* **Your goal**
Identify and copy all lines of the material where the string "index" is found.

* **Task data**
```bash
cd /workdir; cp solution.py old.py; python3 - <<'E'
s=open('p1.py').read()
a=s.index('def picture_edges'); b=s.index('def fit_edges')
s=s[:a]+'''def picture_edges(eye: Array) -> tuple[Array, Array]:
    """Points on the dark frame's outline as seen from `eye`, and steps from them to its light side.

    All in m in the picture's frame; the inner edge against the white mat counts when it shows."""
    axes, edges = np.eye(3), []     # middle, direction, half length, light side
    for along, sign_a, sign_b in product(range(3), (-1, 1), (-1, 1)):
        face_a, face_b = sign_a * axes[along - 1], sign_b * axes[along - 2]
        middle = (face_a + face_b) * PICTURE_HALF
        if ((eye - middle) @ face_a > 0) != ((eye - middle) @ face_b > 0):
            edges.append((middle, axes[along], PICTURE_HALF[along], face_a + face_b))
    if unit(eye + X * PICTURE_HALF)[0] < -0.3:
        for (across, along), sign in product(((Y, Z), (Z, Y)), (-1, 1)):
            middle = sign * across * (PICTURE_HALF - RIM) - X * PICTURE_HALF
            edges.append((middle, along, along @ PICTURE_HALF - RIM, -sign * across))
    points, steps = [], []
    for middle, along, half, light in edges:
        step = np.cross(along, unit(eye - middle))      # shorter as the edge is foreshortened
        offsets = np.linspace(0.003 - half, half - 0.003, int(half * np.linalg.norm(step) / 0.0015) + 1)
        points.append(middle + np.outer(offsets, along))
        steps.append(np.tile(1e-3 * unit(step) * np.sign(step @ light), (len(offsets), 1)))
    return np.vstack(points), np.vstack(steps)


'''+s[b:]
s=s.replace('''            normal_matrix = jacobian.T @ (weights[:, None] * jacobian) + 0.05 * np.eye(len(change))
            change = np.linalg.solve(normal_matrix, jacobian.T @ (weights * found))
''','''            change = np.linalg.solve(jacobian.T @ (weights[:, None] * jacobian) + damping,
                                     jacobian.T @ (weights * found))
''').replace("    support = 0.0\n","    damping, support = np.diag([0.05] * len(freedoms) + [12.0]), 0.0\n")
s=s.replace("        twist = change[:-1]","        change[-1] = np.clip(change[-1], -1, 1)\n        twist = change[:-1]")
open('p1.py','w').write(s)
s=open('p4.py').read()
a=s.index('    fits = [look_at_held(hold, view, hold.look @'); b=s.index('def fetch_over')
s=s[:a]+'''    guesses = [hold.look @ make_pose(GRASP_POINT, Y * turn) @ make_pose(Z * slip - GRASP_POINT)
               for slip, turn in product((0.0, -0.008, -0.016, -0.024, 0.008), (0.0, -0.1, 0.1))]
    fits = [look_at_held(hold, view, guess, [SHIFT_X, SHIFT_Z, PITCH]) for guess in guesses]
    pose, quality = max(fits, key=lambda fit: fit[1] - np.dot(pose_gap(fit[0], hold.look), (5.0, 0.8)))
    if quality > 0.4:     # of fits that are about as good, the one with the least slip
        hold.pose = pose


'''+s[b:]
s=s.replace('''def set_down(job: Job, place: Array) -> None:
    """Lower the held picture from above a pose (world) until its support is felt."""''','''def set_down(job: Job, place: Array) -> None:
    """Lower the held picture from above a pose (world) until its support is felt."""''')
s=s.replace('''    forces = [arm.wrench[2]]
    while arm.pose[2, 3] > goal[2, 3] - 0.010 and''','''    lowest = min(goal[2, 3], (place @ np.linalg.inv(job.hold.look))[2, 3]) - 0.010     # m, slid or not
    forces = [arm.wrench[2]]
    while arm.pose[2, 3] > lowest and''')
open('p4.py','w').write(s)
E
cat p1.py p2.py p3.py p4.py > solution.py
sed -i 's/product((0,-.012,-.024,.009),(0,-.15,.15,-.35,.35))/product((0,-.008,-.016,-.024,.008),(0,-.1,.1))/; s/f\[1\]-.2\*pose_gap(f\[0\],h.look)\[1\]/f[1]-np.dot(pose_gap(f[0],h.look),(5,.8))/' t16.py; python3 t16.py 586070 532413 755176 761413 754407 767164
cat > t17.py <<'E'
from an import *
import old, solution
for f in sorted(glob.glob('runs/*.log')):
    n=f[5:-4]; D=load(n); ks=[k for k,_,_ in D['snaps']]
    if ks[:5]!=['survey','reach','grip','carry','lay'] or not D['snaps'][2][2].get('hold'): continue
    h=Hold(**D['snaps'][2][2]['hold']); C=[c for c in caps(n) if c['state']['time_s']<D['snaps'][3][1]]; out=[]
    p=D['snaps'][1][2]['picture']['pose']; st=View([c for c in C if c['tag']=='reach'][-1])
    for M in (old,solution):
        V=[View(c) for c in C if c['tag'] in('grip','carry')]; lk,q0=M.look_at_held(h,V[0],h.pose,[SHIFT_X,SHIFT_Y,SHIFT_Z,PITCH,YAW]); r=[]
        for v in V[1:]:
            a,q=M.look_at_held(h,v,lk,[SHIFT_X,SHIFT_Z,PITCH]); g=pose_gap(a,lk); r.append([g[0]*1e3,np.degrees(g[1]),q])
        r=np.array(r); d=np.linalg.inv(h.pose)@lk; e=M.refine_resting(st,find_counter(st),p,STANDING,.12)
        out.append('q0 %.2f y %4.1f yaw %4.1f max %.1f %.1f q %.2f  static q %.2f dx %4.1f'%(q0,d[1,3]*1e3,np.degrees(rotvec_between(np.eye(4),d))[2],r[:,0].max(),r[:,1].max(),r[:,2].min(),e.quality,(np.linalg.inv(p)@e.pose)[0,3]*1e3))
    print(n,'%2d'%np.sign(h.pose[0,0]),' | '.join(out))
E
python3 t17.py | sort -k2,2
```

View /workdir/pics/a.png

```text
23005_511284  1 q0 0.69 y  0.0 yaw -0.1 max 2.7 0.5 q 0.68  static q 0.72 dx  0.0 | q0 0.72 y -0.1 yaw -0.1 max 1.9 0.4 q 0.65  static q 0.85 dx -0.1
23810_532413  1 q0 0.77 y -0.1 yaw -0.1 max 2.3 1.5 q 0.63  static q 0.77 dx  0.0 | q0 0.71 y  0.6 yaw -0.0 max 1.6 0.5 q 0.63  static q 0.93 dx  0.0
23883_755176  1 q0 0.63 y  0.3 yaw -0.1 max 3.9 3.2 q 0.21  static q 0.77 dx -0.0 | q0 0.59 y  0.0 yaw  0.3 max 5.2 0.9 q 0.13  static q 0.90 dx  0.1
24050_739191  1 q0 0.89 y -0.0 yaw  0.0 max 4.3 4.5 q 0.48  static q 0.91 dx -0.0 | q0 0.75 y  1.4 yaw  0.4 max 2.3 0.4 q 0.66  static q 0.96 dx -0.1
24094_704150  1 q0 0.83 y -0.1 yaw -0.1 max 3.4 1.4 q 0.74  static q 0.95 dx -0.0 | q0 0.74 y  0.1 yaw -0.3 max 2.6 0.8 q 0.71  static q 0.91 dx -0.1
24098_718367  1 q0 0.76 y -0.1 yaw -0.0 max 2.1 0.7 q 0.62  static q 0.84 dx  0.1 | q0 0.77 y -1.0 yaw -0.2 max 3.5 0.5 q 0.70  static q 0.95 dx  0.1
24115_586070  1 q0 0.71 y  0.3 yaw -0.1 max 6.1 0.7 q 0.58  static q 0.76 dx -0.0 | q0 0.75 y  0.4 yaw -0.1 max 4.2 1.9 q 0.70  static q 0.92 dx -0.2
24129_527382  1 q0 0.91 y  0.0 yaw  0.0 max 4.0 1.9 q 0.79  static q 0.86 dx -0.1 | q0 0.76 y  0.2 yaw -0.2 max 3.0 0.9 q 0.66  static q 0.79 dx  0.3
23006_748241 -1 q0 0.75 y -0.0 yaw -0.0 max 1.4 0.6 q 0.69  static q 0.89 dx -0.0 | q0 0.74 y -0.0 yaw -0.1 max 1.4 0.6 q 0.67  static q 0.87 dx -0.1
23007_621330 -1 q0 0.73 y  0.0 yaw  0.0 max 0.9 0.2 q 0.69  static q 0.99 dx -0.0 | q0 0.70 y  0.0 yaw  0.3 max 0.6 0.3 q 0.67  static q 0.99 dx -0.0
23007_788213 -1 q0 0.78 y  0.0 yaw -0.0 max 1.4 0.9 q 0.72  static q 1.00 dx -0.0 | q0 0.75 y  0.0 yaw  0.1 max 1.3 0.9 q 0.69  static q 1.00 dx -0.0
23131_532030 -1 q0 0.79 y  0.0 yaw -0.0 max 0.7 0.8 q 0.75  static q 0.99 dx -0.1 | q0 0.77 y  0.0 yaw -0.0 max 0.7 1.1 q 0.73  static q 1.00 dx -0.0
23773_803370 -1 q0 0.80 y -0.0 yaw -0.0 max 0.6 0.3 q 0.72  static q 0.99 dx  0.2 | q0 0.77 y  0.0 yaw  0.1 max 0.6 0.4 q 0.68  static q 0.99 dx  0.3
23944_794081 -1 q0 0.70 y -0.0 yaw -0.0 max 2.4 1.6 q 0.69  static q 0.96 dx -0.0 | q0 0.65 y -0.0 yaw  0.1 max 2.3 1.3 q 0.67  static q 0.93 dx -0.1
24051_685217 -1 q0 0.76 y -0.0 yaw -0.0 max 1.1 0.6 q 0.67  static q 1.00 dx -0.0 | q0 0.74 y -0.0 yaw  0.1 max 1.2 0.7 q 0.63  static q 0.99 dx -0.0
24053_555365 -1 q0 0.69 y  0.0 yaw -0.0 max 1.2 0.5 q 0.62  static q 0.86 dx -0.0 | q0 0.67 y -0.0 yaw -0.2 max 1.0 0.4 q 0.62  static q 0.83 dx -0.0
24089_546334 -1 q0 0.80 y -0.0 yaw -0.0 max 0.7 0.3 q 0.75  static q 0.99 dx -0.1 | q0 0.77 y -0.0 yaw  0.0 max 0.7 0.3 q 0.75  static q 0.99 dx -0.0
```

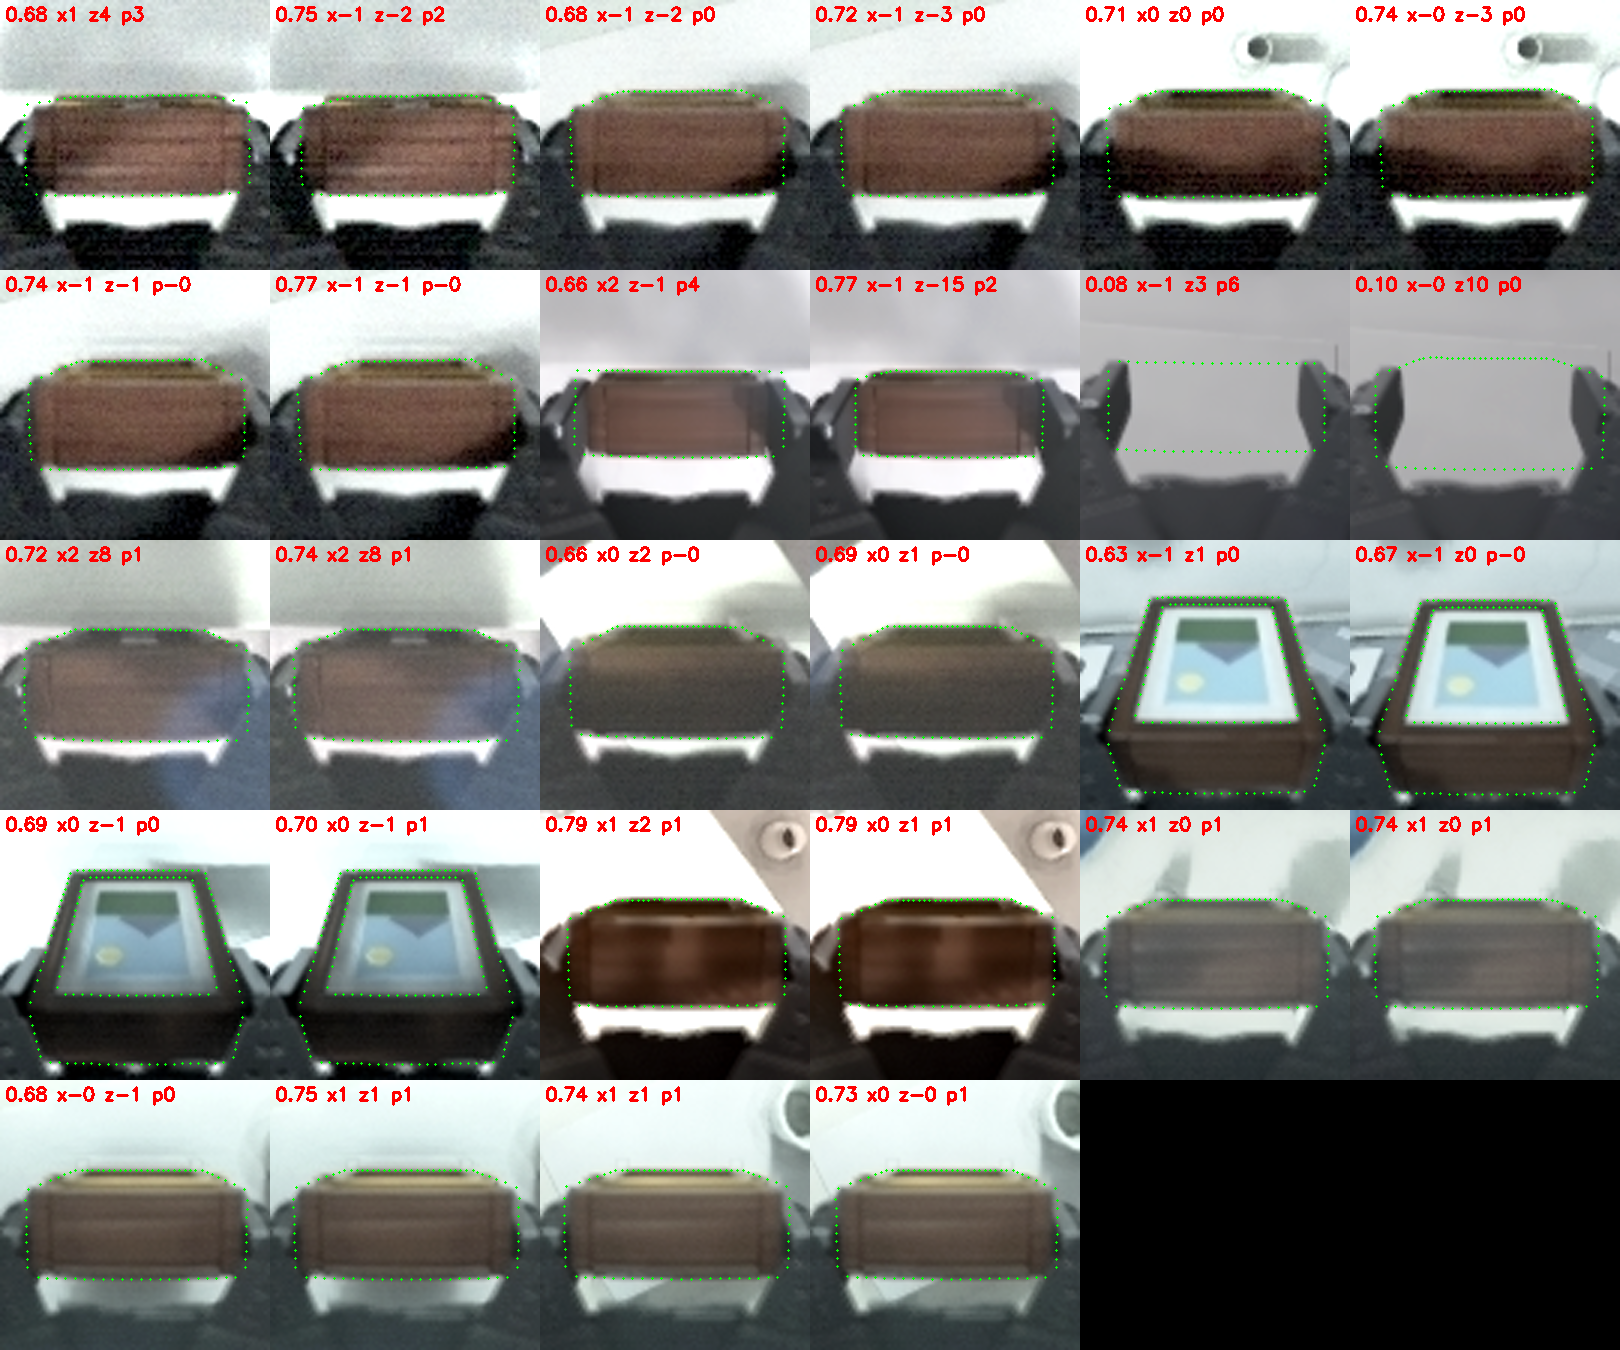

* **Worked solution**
a=s.index('def picture_edges'); b=s.index('def fit_edges')
a=s.index('    fits = [look_at_held(hold, view, hold.look @'); b=s.index('def fetch_over')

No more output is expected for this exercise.